For novice investors who feel comfortable taking action here, the simple trade is to trim your position in TAN a bit. You could then buy back those shares once Vivint and Sunrun settle back down to earth. For advanced investors, you might consider trying to play Vivint and Sunrun on the downside. We’d advise against shorting, since some of the most sophisticated institutional long/short traders are probably getting their asses handed to them right now. The irrationality of the Robinhood trader types will far exceed your margin account limits. Instead, you might consider put options.
We strongly advise our readers never to dabble in options because it’s the domain of extremely sophisticated institutional investors. With that said, buying a put is a much better way to capture a stock’s downside than being short. More sophisticated investors may consider hedging TAN’s appreciation by purchasing puts against Vivint and Sunrun, allowing plenty of time for the trade to mature. Just remember, the person on the other side of the trade you’re making is probably a computer algorithm that’s considering far more variables than you can possibly imagine. Whatever money you put up on an options trade, you should be prepared to lose.

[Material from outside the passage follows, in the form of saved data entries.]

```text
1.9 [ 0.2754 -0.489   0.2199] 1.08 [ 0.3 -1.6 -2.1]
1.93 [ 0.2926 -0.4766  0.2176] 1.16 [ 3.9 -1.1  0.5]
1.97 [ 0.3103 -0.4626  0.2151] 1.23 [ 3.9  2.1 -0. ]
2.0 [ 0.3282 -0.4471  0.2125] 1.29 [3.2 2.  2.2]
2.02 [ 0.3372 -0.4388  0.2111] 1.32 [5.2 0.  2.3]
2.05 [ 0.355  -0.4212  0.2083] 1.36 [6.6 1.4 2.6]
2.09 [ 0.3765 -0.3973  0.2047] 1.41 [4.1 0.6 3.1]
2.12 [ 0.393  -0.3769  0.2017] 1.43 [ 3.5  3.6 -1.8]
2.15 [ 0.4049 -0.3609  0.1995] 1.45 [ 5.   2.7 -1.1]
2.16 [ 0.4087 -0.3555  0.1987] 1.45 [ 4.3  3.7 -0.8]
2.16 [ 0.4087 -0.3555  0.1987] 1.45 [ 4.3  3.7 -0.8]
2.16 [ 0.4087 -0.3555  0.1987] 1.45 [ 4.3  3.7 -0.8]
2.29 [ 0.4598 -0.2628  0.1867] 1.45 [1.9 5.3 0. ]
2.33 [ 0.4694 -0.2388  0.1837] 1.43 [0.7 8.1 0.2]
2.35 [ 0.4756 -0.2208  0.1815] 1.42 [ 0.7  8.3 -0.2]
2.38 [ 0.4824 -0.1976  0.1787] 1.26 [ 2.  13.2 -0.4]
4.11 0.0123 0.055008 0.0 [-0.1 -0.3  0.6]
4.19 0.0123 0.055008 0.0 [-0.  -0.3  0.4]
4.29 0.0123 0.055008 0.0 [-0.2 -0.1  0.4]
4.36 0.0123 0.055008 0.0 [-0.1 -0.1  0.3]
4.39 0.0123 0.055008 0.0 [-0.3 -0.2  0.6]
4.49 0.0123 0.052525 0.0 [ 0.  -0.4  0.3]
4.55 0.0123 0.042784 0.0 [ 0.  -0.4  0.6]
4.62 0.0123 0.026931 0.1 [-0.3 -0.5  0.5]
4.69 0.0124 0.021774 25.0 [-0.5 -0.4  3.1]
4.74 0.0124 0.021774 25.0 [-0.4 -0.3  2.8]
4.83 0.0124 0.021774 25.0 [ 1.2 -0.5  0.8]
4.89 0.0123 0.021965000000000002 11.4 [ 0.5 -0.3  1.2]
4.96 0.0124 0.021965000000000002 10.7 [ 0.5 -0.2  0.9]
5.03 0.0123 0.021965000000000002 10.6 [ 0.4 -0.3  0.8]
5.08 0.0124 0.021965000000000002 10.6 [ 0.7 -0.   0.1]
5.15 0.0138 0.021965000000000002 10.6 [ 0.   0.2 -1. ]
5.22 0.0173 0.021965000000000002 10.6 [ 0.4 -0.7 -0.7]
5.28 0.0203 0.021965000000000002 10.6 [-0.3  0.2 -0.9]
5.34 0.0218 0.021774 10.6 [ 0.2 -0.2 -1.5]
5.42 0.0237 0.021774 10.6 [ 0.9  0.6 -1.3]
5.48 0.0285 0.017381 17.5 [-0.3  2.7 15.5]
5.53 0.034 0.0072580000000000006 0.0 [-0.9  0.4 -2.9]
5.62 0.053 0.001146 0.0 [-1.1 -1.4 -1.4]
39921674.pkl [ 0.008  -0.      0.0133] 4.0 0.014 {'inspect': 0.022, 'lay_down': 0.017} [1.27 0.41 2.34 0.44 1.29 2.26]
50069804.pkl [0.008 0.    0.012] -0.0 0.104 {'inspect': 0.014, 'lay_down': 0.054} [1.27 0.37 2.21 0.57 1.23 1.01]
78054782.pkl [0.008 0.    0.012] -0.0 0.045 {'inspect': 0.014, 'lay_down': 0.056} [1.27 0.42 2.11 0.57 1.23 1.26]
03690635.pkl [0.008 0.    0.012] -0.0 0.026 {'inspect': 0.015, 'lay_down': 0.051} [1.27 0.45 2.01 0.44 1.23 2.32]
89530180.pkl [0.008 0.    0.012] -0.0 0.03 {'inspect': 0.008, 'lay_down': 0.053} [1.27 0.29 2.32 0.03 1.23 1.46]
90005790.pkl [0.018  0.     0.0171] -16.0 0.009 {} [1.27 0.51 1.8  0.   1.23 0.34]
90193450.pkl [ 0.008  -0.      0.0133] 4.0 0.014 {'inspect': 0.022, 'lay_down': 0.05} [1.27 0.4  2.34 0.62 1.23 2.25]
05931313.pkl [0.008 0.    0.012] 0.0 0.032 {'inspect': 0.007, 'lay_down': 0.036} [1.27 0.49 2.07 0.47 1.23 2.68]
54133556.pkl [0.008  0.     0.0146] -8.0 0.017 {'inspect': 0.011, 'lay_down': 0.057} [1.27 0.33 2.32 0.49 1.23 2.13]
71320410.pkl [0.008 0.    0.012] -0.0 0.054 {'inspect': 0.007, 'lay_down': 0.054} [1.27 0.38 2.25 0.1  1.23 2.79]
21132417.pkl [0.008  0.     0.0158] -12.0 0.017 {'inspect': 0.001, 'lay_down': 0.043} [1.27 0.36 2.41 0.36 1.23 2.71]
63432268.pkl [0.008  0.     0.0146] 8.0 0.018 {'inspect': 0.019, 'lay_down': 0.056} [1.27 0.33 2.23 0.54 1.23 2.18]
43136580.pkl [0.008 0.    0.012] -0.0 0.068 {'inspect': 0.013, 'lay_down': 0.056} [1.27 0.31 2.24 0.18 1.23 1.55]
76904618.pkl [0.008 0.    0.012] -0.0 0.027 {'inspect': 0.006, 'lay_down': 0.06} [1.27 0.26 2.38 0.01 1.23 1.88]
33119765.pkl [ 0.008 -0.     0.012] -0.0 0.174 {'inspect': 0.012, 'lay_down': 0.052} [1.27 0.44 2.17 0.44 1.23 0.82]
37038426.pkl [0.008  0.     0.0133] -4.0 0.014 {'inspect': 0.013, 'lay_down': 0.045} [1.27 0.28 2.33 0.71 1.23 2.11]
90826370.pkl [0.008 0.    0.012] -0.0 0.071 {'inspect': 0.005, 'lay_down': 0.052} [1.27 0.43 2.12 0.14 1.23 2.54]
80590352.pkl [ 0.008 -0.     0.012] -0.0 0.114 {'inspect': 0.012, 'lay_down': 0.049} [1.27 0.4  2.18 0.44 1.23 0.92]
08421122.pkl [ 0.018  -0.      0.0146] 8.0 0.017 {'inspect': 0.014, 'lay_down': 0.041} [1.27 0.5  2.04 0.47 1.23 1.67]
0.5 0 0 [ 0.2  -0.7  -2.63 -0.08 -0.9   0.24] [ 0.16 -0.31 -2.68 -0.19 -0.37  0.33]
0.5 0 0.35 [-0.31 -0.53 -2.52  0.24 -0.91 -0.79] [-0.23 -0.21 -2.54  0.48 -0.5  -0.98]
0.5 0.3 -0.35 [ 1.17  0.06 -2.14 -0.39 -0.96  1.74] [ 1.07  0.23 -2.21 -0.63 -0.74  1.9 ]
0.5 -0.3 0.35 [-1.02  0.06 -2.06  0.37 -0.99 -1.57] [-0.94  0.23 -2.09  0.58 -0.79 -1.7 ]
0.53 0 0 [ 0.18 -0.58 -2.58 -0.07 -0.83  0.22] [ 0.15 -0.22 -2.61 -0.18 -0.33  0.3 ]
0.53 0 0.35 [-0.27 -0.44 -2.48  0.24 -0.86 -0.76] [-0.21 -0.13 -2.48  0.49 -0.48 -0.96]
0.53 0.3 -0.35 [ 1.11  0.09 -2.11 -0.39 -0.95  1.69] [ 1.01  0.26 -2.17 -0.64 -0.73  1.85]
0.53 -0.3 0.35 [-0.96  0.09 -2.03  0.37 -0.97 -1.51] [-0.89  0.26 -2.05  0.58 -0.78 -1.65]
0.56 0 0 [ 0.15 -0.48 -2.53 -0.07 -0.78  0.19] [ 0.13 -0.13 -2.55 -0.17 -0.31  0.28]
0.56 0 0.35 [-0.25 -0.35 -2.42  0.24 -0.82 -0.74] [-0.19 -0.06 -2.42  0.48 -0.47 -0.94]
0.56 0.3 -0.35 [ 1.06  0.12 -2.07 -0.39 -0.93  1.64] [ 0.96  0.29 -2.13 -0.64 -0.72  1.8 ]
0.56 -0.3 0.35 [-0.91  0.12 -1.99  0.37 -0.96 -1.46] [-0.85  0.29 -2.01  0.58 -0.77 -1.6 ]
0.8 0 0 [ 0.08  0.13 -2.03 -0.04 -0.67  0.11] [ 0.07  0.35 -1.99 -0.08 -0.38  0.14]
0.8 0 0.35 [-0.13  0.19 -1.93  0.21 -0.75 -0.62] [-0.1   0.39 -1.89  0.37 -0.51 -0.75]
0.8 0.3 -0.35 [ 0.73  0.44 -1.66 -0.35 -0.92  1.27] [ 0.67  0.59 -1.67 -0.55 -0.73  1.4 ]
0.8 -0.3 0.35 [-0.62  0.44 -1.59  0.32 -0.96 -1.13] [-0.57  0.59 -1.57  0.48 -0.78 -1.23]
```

While our overall conviction on solar investing hasn’t changed, we’re trimming our position in TAN a bit based on the fact we believe the two major contributors of return are extremely overvalued for no apparent reason. Today’s markets may be showing more irrationality than we’ve ever seen, much of it owing to the emergence of the Robinhood gamblers who have commandeered today’s market. Eventually, hype will dry up, and we’ll be left with the pure-play exposure we’re looking for from the only solar ETF out there – the Invesco Solar ETF.